Степанов склонился над листом.

— Ладно, Степанов… — Майор отодвинул бумагу в сторону, сел напротив Степанова. — Сколько человек знает о том, что рассказал Нефеденков?

— Я, Турин и он сам, Нефеденков.

— Трое… Дубленко встречался с Нефеденковым?

— Думаю, что нет… Но Нефеденков видел его с Котовым.

— И Дубленко, конечно, знает, что Нефеденков вернулся?

— Очевидно…

— И еще… Вы встречались с Дубленко?

— Да.

— Зачем?

— Случайно, обходил землянки. Но смотрел на него и говорил с интересом… На фронте предателей или возможных предателей не видел, только явных врагов.

— И что подумали, когда посмотрели? Стал менее подозрителен? — уточнил Цугуриев.

— Пожалуй, да. Держится с достоинством, хотя чем-то вызывает чувство жалости.

— А в Нефеденкове вы как не сомневались, так и не сомневаетесь?

— Не сомневался и не сомневаюсь, товарищ майор.

— Похвально… В общем, арестовываем невиновных… — тихо, как бы про себя, произнес Цугуриев.

— Подозрительных для вас, — уточнил Степанов. — Ведь будет разбирательство?

— Конечно.

— Скоро?

— Не знаю, Степанов.

— А если поинтересоваться, товарищ майор?

Цугуриев покашлял.

— Понятно, — заключил Степанов.

— Так… Интересно, почему же Дубленко вызвал у вас чувство жалости? — вернулся к прерванной теме Цугуриев.

— И сам не знаю…

— Может, отчасти потому, что заикается?

— Заикается? — Степанов задумался. — А знаете, заикание, пожалуй, сыграло свою роль… Определенно — да…

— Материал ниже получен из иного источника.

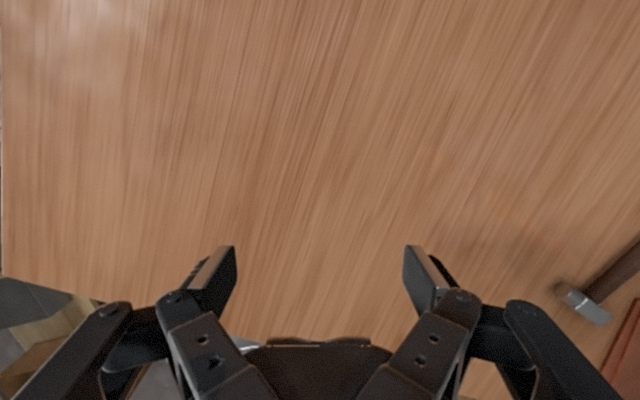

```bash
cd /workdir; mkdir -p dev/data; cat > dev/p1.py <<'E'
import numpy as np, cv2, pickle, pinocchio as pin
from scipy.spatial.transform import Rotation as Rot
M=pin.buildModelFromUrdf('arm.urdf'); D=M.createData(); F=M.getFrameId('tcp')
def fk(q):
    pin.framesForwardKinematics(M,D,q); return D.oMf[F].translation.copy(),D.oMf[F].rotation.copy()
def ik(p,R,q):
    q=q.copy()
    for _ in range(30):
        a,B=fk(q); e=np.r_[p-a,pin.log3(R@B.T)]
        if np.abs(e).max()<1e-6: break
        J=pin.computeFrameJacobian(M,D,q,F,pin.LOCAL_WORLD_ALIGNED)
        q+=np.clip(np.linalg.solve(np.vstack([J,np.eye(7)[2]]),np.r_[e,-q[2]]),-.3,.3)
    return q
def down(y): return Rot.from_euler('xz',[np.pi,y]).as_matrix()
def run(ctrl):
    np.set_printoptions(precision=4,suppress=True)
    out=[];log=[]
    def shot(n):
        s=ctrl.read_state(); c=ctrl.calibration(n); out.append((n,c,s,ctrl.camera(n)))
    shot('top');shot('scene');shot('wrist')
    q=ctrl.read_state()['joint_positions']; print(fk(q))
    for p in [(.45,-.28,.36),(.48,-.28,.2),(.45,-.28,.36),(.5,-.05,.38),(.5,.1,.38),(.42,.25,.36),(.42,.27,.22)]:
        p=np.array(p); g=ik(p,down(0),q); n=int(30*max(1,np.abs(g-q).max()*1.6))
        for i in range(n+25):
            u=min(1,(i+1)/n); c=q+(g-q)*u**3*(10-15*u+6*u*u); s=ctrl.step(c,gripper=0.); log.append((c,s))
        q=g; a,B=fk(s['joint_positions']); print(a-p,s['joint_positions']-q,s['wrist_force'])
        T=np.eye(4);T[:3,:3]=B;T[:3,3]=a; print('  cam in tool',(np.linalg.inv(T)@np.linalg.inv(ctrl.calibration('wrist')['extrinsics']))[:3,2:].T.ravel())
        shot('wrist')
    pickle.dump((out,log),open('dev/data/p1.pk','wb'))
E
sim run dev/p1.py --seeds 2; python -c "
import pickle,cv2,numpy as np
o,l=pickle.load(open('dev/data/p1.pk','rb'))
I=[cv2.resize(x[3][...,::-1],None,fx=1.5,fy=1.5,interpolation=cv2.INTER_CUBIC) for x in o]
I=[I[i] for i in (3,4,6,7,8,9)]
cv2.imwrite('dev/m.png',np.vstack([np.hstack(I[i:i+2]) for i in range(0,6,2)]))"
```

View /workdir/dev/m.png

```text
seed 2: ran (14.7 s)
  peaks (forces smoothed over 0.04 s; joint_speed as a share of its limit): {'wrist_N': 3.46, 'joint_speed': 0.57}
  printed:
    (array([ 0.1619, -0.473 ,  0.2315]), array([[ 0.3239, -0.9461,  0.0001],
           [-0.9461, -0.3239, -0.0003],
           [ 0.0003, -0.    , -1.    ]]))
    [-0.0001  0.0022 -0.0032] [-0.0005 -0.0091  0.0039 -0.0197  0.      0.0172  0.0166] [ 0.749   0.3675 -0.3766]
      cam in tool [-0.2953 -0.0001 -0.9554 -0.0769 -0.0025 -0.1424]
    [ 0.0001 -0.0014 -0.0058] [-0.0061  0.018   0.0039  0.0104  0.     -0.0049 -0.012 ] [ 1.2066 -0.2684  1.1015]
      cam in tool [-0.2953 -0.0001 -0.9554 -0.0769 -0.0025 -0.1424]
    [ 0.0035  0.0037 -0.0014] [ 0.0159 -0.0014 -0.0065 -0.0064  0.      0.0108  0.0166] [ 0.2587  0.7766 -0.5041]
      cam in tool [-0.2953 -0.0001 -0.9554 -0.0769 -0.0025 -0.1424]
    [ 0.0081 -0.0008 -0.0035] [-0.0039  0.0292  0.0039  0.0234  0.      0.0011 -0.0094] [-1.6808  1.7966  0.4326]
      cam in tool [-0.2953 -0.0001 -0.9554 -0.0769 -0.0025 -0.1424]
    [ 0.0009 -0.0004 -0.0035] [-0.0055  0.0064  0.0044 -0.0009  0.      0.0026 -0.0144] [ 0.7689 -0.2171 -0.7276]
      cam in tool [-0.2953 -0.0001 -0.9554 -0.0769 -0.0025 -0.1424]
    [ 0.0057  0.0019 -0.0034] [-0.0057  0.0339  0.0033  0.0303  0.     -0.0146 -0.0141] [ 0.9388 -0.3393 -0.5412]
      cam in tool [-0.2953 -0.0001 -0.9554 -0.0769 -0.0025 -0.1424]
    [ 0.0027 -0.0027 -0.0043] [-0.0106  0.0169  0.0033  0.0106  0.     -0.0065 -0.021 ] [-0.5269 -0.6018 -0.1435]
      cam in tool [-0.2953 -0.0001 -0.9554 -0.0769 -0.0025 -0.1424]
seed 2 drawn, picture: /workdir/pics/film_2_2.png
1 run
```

Майор что-то прикидывал в уме, и потому наступило довольно продолжительное молчание.

Утверждаясь в каких-то своих выводах, Цугуриев тряхнул головой и достал папиросы:

— Ку́рите?

— Спасибо, не курю… Если не тайна, товарищ майор, происшествие с Туриным — действительно покушение? Или нет?

— Ну-у, Степанов, — протянул Цугуриев, — все хотите знать!.. — И, помолчав, ответил: — Есть данные, что изменник Семин кружит вокруг Дебрянска…. Озлоблен до того, что потерял всякую осторожность…

Послышалось, как дверь из коридора в кухню медленно открылась со скрипом и кто-то сбросил дрова на лавку.

Цугуриев спросил:

— Павловна?

В комнату вошел Леня Калошин.

— Это я, товарищ Цугуриев… Здравствуйте, Михаил Николаевич…

— Добрый вечер, Леня… Как мать? Все болеет?

Леня, словно к горлу что-то подкатило, сделал судорожное движение и, закрыв глаза, кивнул.

— Я пойду топить, — заторопился Леня, — а то мне еще я райисполком надо и в милицию…

Степанов попрощался. В кухне он замедлил шаги. Леня Калошин, что-то бормоча про себя, видимо повторяя наставления матери, шарил рукой возле трубы, нащупывая спички.